Financial services is very fast paced and exciting environment which is both challenging and rewarding on many levels but most days are about helping people fix problems.
The Fire Service is different every time we go out the station but it normally involves physical hard work, lots of lateral thinking around problems and incredible team work.
The antique shop is all about spotting opportunities, taking calculated risks and more often than not hoping for the best.
No way! At 18 I was going to be a film director and was going to change the world with my amazing vision and talent!

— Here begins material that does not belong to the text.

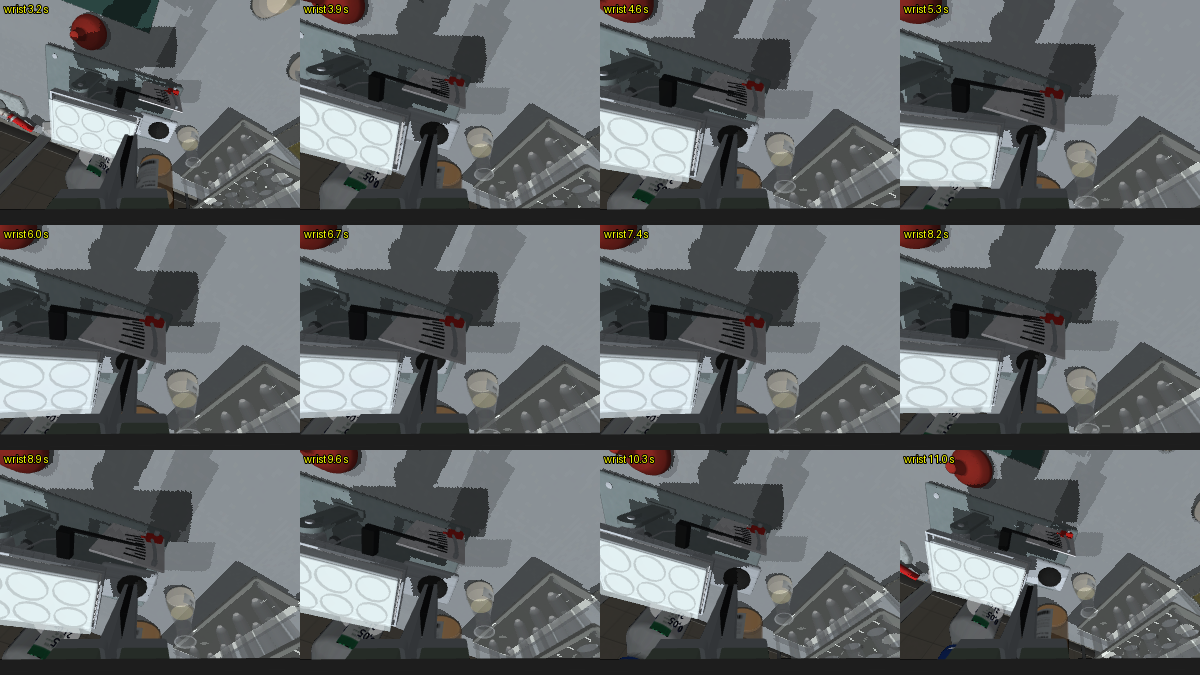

Stay out of jail! That is no joke! I think my mum would have liked me to be a minister and my dad just wanted to get rid of me as a financial burden so any job would have suited him! My elder sisters were very academic and stable in what they wanted to do so I was a bit of a worry. I think my parents worried that they would be stuck with me for ever, little did they know that living with them was my worst nightmare and I would have joined the foreign legion to get out the house. However Napier university seemed like an easier option!
Have a bash if it doesn't suit you, try something else and if that doesn't work try something else and if you keep doing that till your 70 at least you can say you have lived.
Who knows, tomorrow I might decide to become an astronaut! I have used my training skills to work with young people and young offenders and if you learn how to sell you can sell anything anywhere/
I remember someone telling me a story (made up I think, but it sounds good anyway). He said that a famous writer was booked to give a lecture at Cambridge University on how to become a writer and to pass on his advice and words of wisdom to students. He had an audience of 300+ wannabe writers waiting for his words of wisdom. He stood up and said 'Hands up who wants to be a writer?' which everyone did. He then said 'Then go home and write!' and he walked out the door. Sometimes life is that simple, everything we need is there in front of us, we just need to take the first step.
In the case of brain surgery I like my surgeon to be qualified and trained but other paths in life just require the courage to have a go!